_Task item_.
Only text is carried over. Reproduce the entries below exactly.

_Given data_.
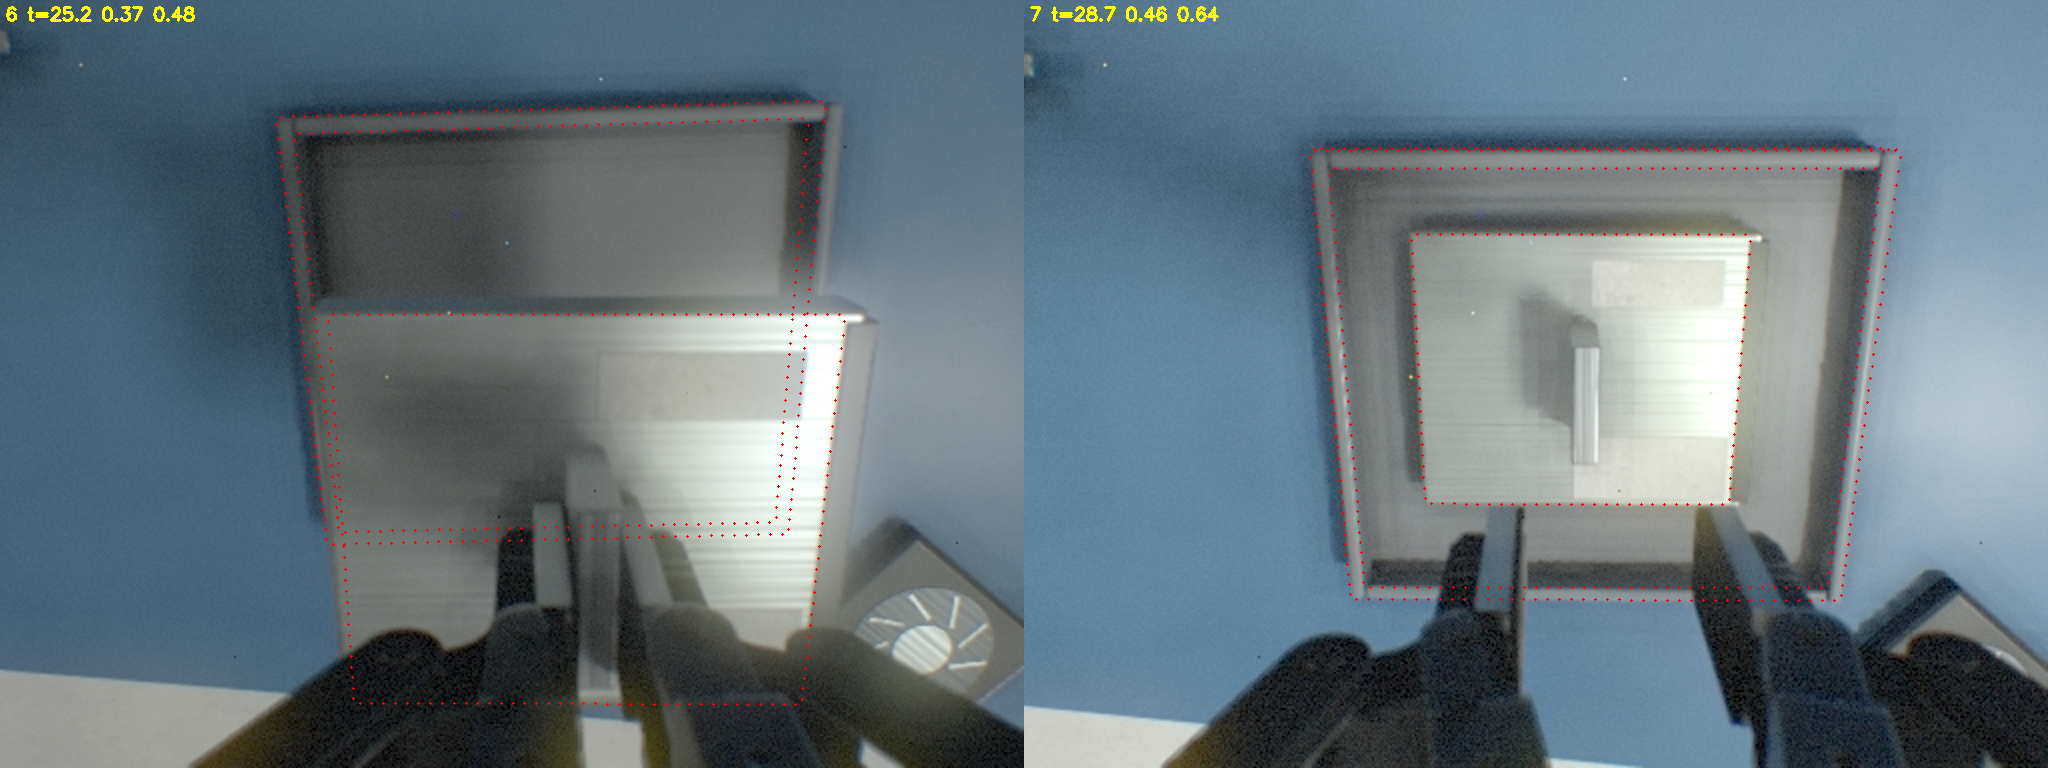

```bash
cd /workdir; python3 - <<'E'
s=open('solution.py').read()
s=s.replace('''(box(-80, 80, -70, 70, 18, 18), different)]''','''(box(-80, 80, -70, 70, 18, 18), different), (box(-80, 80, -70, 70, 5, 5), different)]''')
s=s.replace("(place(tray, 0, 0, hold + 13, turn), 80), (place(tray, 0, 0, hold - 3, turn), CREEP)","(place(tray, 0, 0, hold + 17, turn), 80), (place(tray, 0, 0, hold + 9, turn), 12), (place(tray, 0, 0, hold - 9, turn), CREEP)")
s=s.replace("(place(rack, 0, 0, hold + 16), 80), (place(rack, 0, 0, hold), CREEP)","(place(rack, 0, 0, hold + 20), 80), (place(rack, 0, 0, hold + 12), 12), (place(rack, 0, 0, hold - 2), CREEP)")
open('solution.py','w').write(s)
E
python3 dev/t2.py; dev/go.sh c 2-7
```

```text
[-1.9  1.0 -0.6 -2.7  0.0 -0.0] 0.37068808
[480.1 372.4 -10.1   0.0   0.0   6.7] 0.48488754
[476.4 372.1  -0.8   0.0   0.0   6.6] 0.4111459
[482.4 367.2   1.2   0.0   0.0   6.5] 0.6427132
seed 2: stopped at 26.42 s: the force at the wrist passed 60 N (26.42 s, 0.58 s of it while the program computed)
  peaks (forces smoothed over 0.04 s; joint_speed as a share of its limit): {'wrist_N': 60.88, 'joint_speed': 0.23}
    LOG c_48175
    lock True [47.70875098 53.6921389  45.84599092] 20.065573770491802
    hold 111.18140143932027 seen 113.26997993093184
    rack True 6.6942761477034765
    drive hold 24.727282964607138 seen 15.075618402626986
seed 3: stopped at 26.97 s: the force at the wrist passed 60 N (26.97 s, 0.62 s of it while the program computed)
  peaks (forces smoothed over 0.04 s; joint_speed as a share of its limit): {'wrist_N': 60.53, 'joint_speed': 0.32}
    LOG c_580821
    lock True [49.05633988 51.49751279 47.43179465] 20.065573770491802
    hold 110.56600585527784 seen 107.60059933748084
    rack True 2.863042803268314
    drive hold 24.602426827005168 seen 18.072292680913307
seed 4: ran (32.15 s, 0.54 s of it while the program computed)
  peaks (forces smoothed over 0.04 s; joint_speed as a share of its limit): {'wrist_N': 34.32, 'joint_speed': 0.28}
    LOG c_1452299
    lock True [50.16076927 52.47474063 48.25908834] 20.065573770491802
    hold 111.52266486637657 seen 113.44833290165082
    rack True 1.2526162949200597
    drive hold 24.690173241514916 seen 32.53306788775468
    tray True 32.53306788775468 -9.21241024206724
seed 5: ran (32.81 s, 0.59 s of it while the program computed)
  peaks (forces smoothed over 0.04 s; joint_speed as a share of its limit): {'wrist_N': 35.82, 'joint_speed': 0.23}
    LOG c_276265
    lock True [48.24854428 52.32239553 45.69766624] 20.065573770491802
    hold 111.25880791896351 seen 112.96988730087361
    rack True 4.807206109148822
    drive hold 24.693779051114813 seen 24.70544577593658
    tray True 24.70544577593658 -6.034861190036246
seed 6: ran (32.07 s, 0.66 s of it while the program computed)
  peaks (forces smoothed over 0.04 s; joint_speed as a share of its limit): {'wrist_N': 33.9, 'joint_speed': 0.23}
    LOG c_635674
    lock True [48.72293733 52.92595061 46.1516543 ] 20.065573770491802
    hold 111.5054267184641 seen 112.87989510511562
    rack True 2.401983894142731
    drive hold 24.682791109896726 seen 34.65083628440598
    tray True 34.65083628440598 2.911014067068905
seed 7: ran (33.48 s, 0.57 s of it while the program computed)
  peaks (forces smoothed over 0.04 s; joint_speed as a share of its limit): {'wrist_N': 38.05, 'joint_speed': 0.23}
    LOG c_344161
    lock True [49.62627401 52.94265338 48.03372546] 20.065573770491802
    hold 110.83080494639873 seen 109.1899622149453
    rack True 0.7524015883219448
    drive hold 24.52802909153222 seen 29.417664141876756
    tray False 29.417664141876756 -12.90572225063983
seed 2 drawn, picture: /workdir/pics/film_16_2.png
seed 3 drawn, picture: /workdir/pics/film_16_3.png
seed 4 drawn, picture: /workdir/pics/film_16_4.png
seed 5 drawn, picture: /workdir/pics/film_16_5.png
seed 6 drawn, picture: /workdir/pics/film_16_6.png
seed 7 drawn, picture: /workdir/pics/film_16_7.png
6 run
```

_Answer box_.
```bash
cd /workdir; python3 - <<'E'
s=open('solution.py').read()
s=s.replace('''(box(-80, 80, -70, 70, 18, 18), different)]''','''(box(-80, 80, -70, 70, 18, 18), different), (box(-80, 80, -70, 70, 5, 5), different)]''')
s=s.replace("(place(tray, 0, 0, hold + 13, turn), 80), (place(tray, 0, 0, hold - 3, turn), CREEP)","(place(tray, 0, 0, hold + 17, turn), 80), (place(tray, 0, 0, hold + 9, turn), 12), (place(tray, 0, 0, hold - 9, turn), CREEP)")
s=s.replace("(place(rack, 0, 0, hold + 16), 80), (place(rack, 0, 0, hold), CREEP)","(place(rack, 0, 0, hold + 20), 80), (place(rack, 0, 0, hold + 12), 12), (place(rack, 0, 0, hold - 2), CREEP)")
open('solution.py','w').write(s)
E
python3 dev/t2.py; dev/go.sh c 2-7
```

```text
[-1.9  1.0 -0.6 -2.7  0.0 -0.0] 0.37068808
[480.1 372.4 -10.1   0.0   0.0   6.7] 0.48488754
[476.4 372.1  -0.8   0.0   0.0   6.6] 0.4111459
[482.4 367.2   1.2   0.0   0.0   6.5] 0.6427132
seed 2: stopped at 26.42 s: the force at the wrist passed 60 N (26.42 s, 0.58 s of it while the program computed)
  peaks (forces smoothed over 0.04 s; joint_speed as a share of its limit): {'wrist_N': 60.88, 'joint_speed': 0.23}
    LOG c_48175
    lock True [47.70875098 53.6921389  45.84599092] 20.065573770491802
    hold 111.18140143932027 seen 113.26997993093184
    rack True 6.6942761477034765
    drive hold 24.727282964607138 seen 15.075618402626986
seed 3: stopped at 26.97 s: the force at the wrist passed 60 N (26.97 s, 0.62 s of it while the program computed)
  peaks (forces smoothed over 0.04 s; joint_speed as a share of its limit): {'wrist_N': 60.53, 'joint_speed': 0.32}
    LOG c_580821
    lock True [49.05633988 51.49751279 47.43179465] 20.065573770491802
    hold 110.56600585527784 seen 107.60059933748084
    rack True 2.863042803268314
    drive hold 24.602426827005168 seen 18.072292680913307
seed 4: ran (32.15 s, 0.54 s of it while the program computed)
  peaks (forces smoothed over 0.04 s; joint_speed as a share of its limit): {'wrist_N': 34.32, 'joint_speed': 0.28}
    LOG c_1452299
    lock True [50.16076927 52.47474063 48.25908834] 20.065573770491802
    hold 111.52266486637657 seen 113.44833290165082
    rack True 1.2526162949200597
    drive hold 24.690173241514916 seen 32.53306788775468
    tray True 32.53306788775468 -9.21241024206724
seed 5: ran (32.81 s, 0.59 s of it while the program computed)
  peaks (forces smoothed over 0.04 s; joint_speed as a share of its limit): {'wrist_N': 35.82, 'joint_speed': 0.23}
    LOG c_276265
    lock True [48.24854428 52.32239553 45.69766624] 20.065573770491802
    hold 111.25880791896351 seen 112.96988730087361
    rack True 4.807206109148822
    drive hold 24.693779051114813 seen 24.70544577593658
    tray True 24.70544577593658 -6.034861190036246
seed 6: ran (32.07 s, 0.66 s of it while the program computed)
  peaks (forces smoothed over 0.04 s; joint_speed as a share of its limit): {'wrist_N': 33.9, 'joint_speed': 0.23}
    LOG c_635674
    lock True [48.72293733 52.92595061 46.1516543 ] 20.065573770491802
    hold 111.5054267184641 seen 112.87989510511562
    rack True 2.401983894142731
    drive hold 24.682791109896726 seen 34.65083628440598
    tray True 34.65083628440598 2.911014067068905
seed 7: ran (33.48 s, 0.57 s of it while the program computed)
  peaks (forces smoothed over 0.04 s; joint_speed as a share of its limit): {'wrist_N': 38.05, 'joint_speed': 0.23}
    LOG c_344161
    lock True [49.62627401 52.94265338 48.03372546] 20.065573770491802
    hold 110.83080494639873 seen 109.1899622149453
    rack True 0.7524015883219448
    drive hold 24.52802909153222 seen 29.417664141876756
    tray False 29.417664141876756 -12.90572225063983
seed 2 drawn, picture: /workdir/pics/film_16_2.png
seed 3 drawn, picture: /workdir/pics/film_16_3.png
seed 4 drawn, picture: /workdir/pics/film_16_4.png
seed 5 drawn, picture: /workdir/pics/film_16_5.png
seed 6 drawn, picture: /workdir/pics/film_16_6.png
seed 7 drawn, picture: /workdir/pics/film_16_7.png
6 run
```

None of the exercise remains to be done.